対応システム●OS X 10.2.8以上 対応機種●PowerPC 、またはインテルCPUを搭載したMac

【COMMENT】
バックアップソフトは、トラブルが起こるその日まで目立たず休まず裏方に徹することに意味がある。その点でこのソフトは合格だ。


「Indelible II データバックアップ」は、シンプルなインターフェースのバックアップソフト。大事な写真やメールなどのデータを、手軽に外付けドライブやCD/DVDメディア、ネットワークボリュームに保存できる。

Indelible 2
「クイックバックアップ」メニューから、登録したバックアップセットを即座に選べる。標準では2種類だが「新規バックアップ設定」で自分の目的に応じたセットを追加しておくといい

 今バージョンでは、2回目以降のバックアップ時間を短縮する「すぐにスタート」機能を搭載した。これはOS X 10.4の「ファイルシステムイベント」を利用して、変更のあったファイルのみを監視し、バックアップ前のスキャン時間を短縮するもの。

Indelible 2
新旧バージョンで容量27GBのホームフォルダーをバックアップすると、2回目で大きく差が出た。前バージョンでは変更ファイルを探すフルスキャンに時間がかかっている

 OS X 10.3以前のマシンでは機能しないのは残念だが、その効果は絶大だ。

 バックアップの方法は、不可視ファイルも対象にしてブート可能なボリュームのコピーもできる「クローン」、過去の状態を残して履歴を管理する「バージョン付きバックアップ」、バックアップ元/先の双方向を最新状態に保つ「同期」から選択可能。バージョンで管理しておけば、「リストア」メニューから任意のバックアップ状態に復元できるため、誤って削除したり、編集・保存してしまったファイルも取り戻せる。

Indelible 2
「バージョン付き」を選ぶと更新されたファイルの既存バックアップを削除せず不可視領域に退避し、古いバージョンも同時に保存するので過去の状態に復元できる。保存するバージョン数に制限はなく、「プレファレンス」メニューの「バックアップ」タブで保存する数の上限を任意に指定可能

「プレファレンス」メニューの「フル/差分オプションを利用可能にする」をオンにすると、フルバックアップ/差分バックアップといった方法も選べる。

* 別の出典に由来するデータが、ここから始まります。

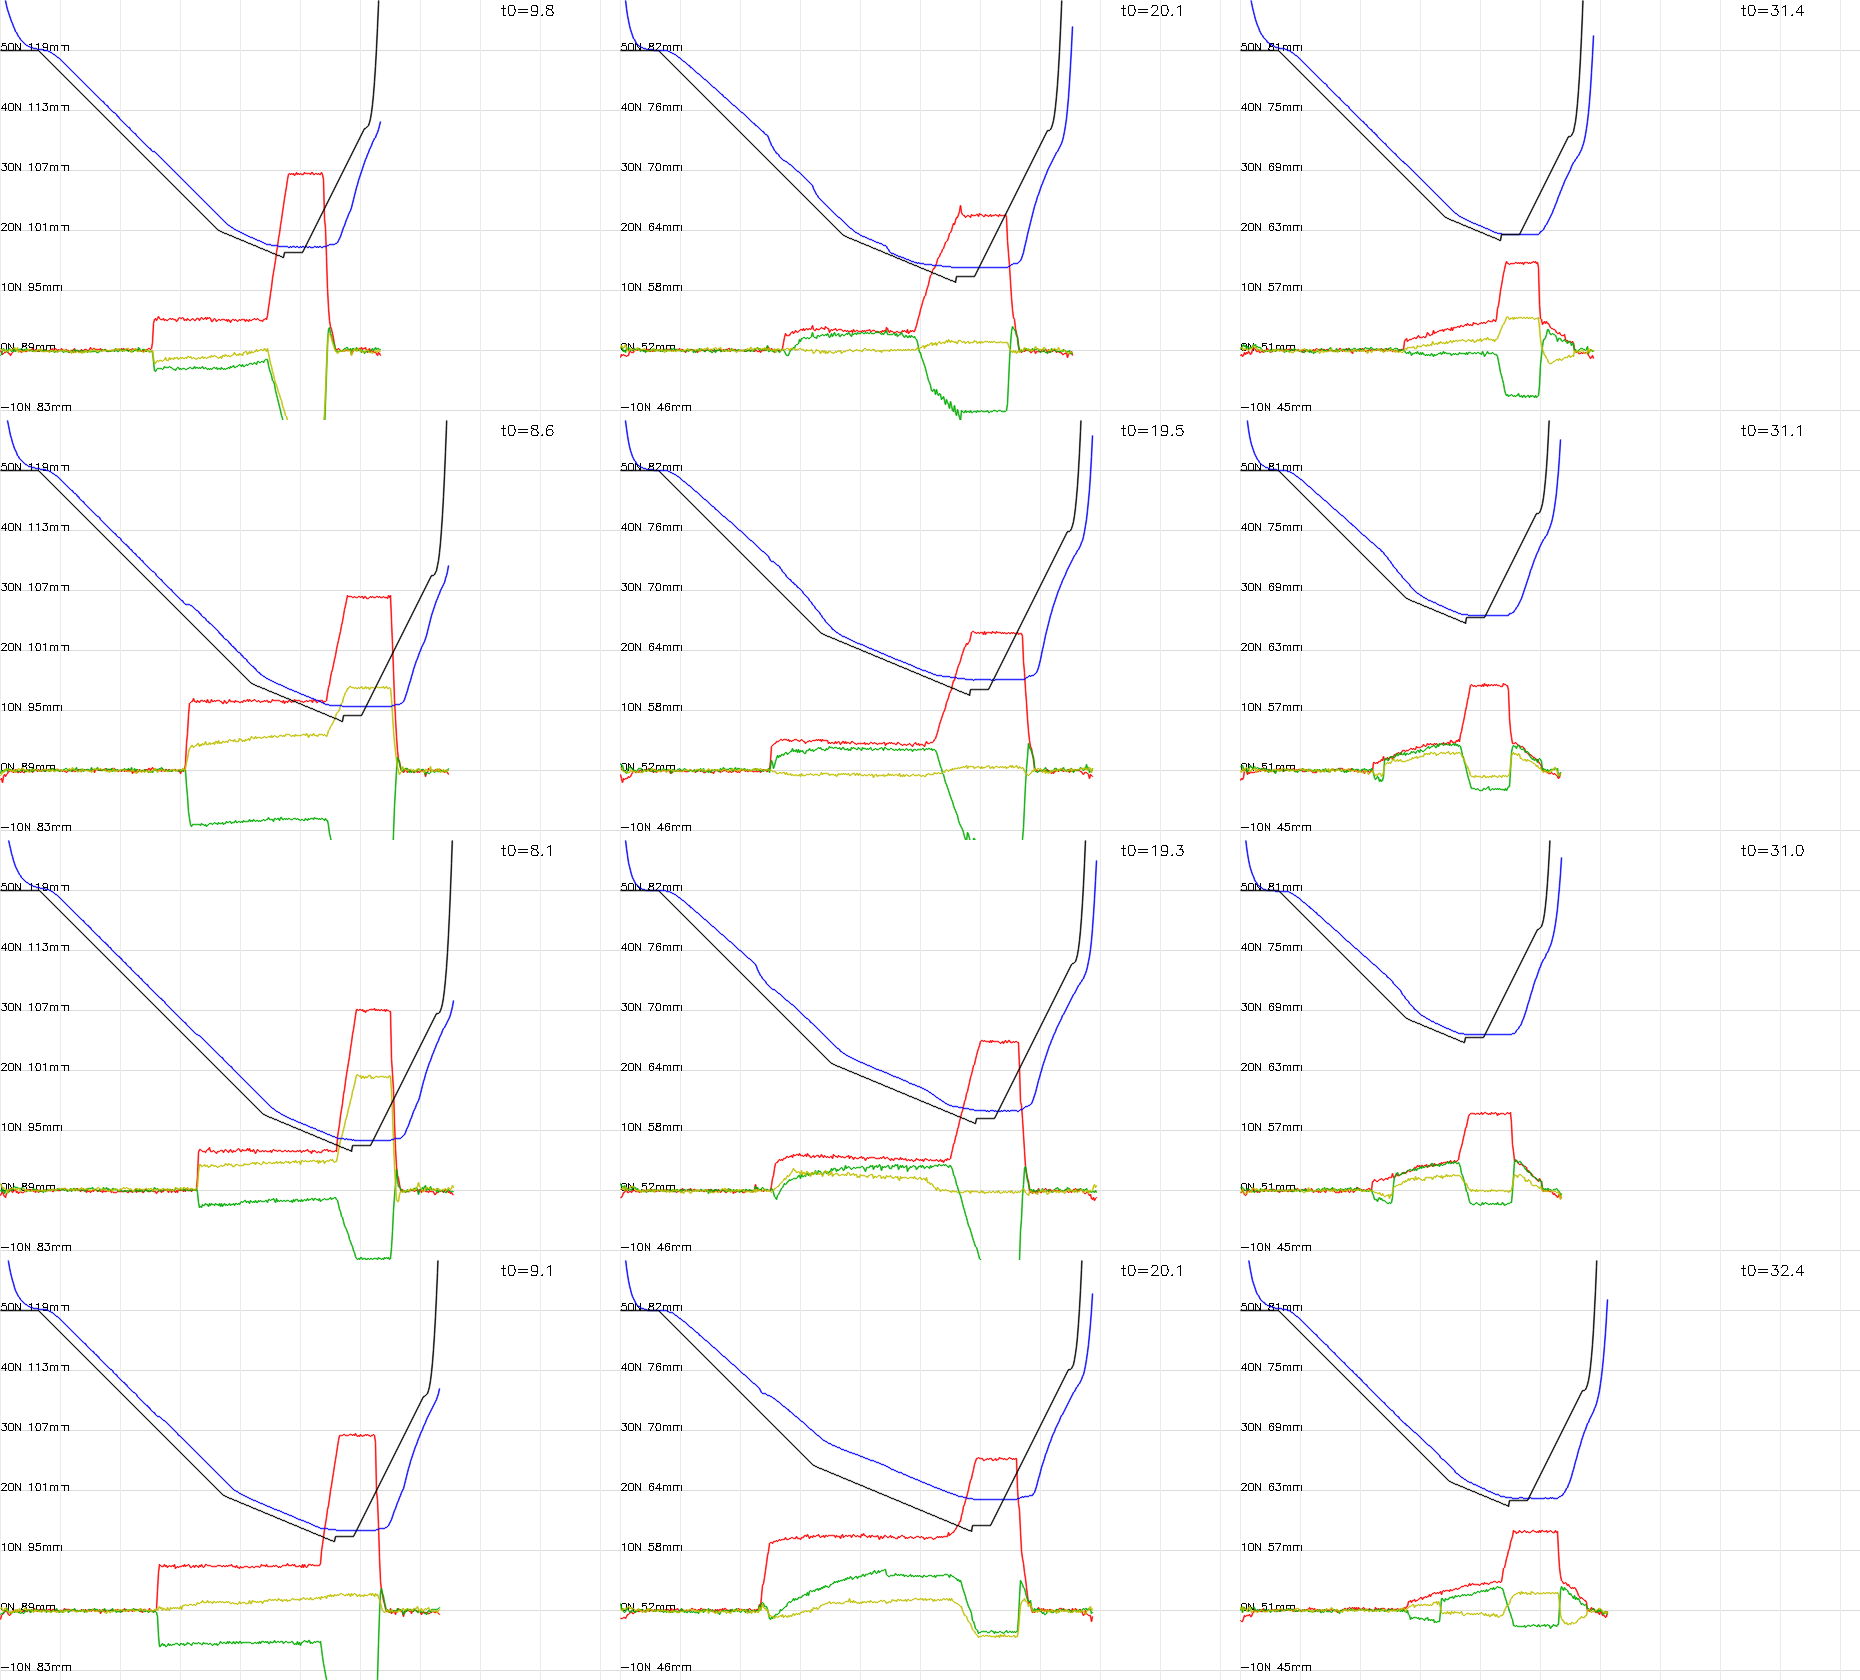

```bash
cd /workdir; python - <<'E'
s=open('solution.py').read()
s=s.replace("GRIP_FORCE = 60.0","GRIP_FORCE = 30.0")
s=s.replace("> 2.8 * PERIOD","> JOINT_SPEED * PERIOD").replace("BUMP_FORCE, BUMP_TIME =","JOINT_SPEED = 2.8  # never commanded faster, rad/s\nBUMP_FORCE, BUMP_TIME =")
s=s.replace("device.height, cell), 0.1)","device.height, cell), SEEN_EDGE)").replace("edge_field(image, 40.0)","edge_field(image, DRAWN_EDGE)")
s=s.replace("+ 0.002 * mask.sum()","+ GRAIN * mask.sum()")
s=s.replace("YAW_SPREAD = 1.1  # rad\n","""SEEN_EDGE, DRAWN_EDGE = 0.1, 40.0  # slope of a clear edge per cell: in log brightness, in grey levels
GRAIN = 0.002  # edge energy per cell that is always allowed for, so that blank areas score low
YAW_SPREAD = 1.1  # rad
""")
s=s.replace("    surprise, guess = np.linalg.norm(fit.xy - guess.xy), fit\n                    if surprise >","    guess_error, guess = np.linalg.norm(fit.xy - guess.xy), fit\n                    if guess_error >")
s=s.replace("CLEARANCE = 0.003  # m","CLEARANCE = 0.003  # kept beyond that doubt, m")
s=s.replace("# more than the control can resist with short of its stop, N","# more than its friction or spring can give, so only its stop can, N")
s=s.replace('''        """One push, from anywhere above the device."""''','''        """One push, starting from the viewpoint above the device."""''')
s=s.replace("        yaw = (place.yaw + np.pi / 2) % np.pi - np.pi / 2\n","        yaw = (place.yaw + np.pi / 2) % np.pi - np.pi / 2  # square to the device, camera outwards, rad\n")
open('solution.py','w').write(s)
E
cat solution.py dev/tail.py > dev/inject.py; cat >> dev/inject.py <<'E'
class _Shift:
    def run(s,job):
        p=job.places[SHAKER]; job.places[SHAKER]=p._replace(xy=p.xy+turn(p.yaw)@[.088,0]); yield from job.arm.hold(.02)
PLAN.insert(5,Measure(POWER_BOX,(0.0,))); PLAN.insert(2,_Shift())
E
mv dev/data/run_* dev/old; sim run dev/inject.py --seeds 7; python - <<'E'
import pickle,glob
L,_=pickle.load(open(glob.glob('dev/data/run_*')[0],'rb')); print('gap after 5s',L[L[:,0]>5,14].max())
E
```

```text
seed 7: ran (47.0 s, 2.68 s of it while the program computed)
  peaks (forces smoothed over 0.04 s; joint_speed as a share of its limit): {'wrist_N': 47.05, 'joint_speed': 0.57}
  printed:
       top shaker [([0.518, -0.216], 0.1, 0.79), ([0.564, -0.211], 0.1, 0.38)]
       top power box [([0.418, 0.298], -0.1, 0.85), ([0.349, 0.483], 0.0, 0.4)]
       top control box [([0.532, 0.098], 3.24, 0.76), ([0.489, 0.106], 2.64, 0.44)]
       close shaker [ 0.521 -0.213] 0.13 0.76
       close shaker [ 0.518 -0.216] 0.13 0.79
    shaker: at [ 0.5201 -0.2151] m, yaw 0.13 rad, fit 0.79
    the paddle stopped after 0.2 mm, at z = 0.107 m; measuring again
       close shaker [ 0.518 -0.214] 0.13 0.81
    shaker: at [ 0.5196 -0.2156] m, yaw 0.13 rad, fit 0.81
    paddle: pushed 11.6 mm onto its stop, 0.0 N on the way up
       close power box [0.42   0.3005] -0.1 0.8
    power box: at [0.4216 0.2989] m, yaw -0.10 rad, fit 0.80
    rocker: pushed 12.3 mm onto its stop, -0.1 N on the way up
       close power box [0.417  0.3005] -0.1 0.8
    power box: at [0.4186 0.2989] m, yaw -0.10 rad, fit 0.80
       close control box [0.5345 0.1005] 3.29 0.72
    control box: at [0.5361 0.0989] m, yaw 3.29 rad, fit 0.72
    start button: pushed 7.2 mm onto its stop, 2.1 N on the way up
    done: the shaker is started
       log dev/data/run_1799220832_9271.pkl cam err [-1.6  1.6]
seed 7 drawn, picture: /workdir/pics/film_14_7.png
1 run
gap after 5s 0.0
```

 オプションで細かくバックアップのソースやルールをカスタマイズできるが、画面がやや難解で説明が少なく中・上級者向き。とはいえ、定期的にバックアップするためのスケジュール機能や、ハードディスク接続時といったイベント発生時にバックアップを開始する機能など、使い込むほどにユーザーの細かな希望に応えた柔軟な運用が可能だ。

Indelible 2
スケジュール機能では曜日や日時による指定のほか、発生したイベントに応じてバックアップを実行できる。電源オフの状態からでもバックアップは作動する

(次ページに続く)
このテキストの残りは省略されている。